Social media thrives on reciprocity. Wikipedia notes that:
In public good experiments, behavioral economists have demonstrated that the potential for reciprocal actions by players increases the rate of contribution to the public good, providing evidence for the importance of reciprocity in social situations
If you follow someone who follows you, then you’ll get a great dialogue going, you can track what’s happening in your closed circle. But there’s a problem…
Lots of us use social media to discover what’s happening in our circle of friends and their circle of friends. Often friends and colleagues follow each other to find out what’s going on. But this can lead to insularity – especially within organisations who are making their first forays into social media. See the image below:
In the diagram on the left, A,B and C follow each other closely. They know each others friends and they have a huge overlap in their friend circles. Due to the high level of interaction between A, B and C, there is little time for any of them to reach out and discover new people, news or trends that might be happening outside of their world. Only C has a link to D, but with the interaction between his other colleagues, messages from D, who doesn’t know any of the others, might be missed in the stream.

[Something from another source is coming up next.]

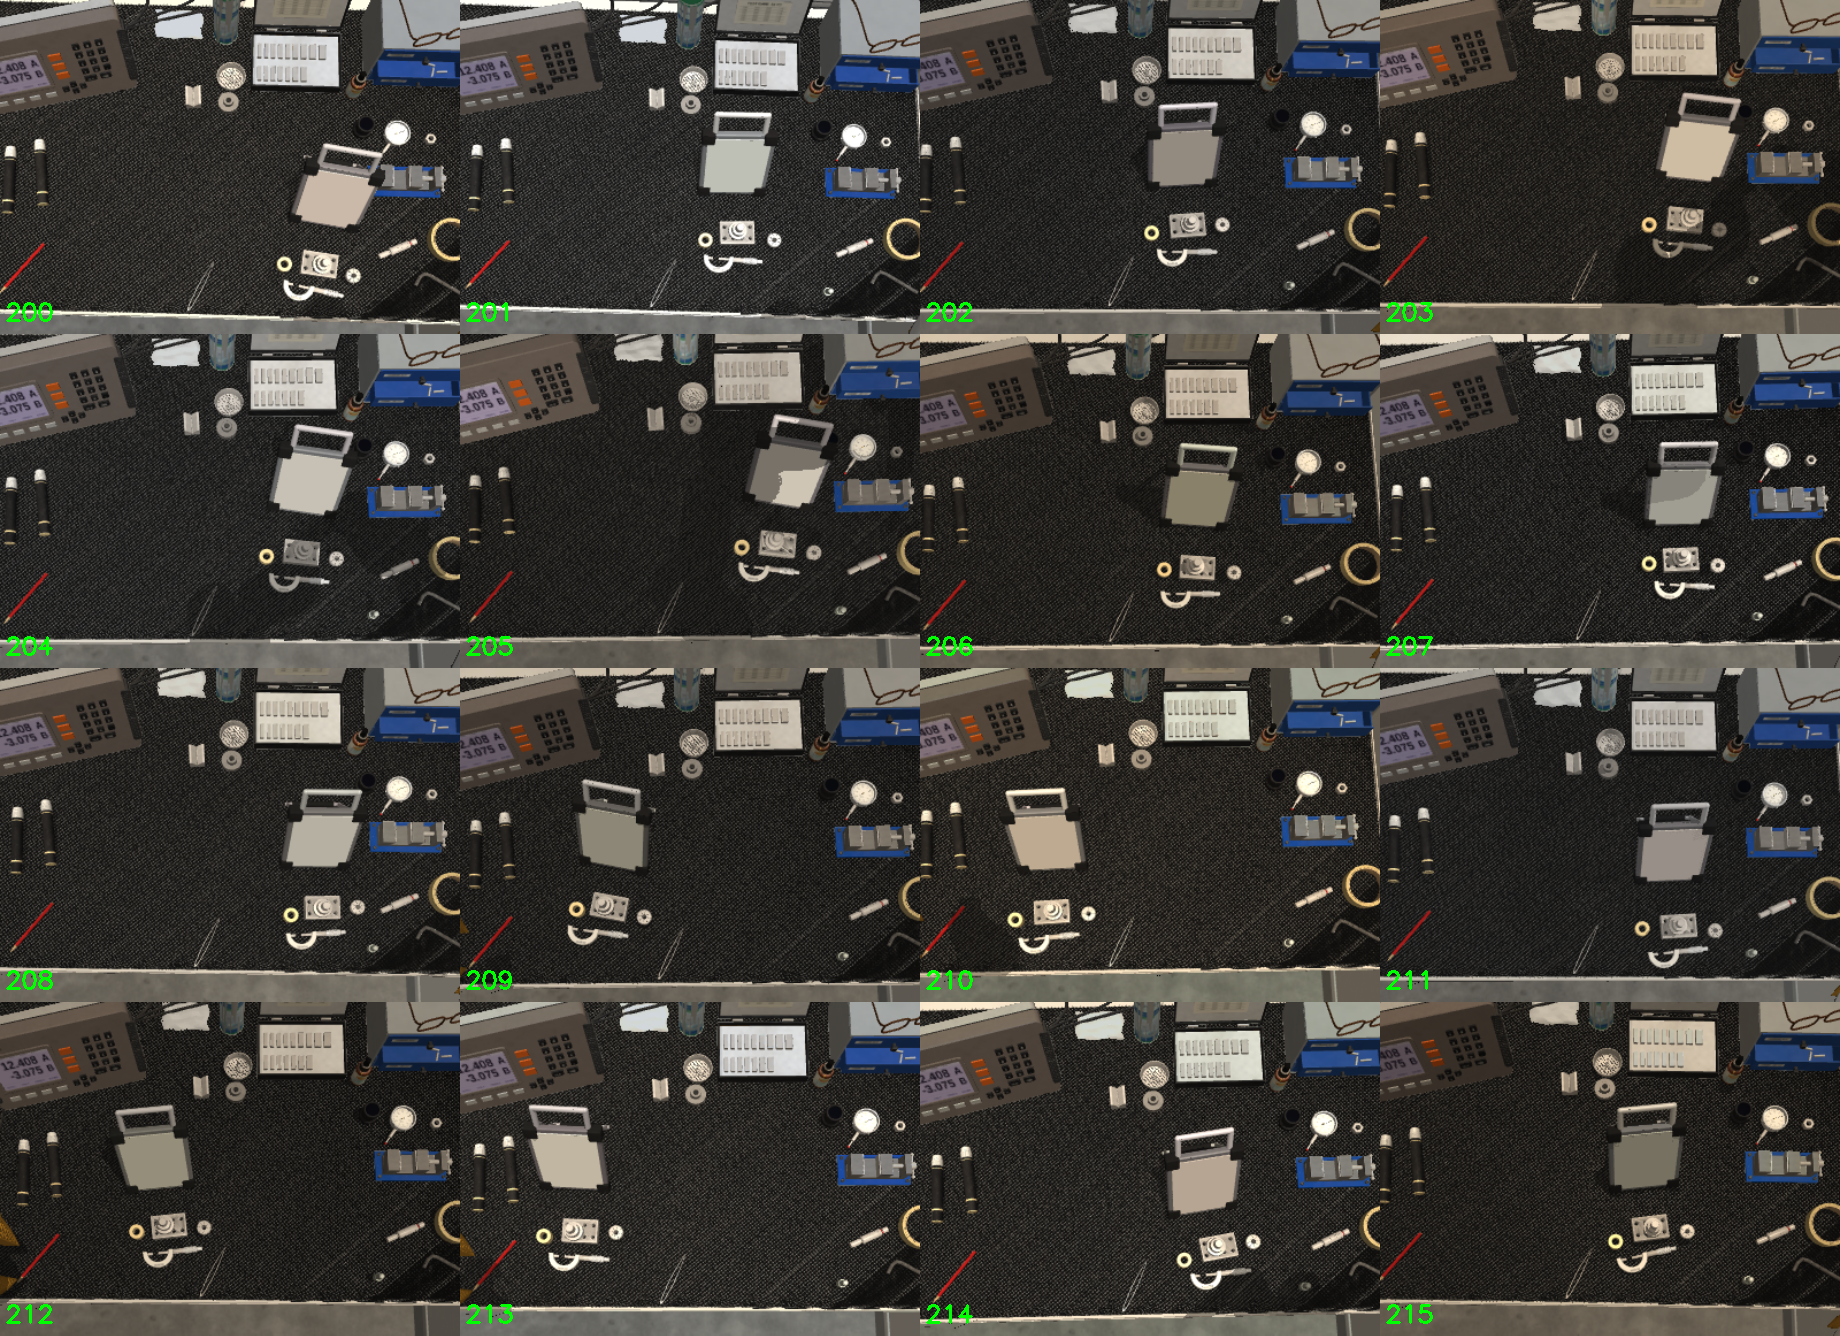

Contrast this with the example on the right. A, B, and C have minimal interaction with each other. A might follow B and C but not necessarily be followed back. Their interaction is focused externally so messages from D have a better chance of being noticed and propagated through the group.
I’ve noticed this a lot in large organisations and clients I work with. Often, they spend significant amounts of time following colleagues in the same team as them, and certainly in the same larger group. They don’t seem to watch what is going on around them and often miss items of significance. This has been an issue in some organisations who focus their attentions internally much more than looking externally. Often, breaking some of the connections and replacing them with external connections has brought a new perspective and new interaction onto the group and its outreach.
So it really doesn’t matter who you follow. you don’t have to follow anyone back because they followed you. Follow the people who you find interesting, not necessarily other members of your team or everyone in your organisation. Follow those who interest you – and when they stop giving useful information – all you have to do is unfollow them.
Reach out to new people and stop the network imploding under the weight of the same pieces of information going round and round.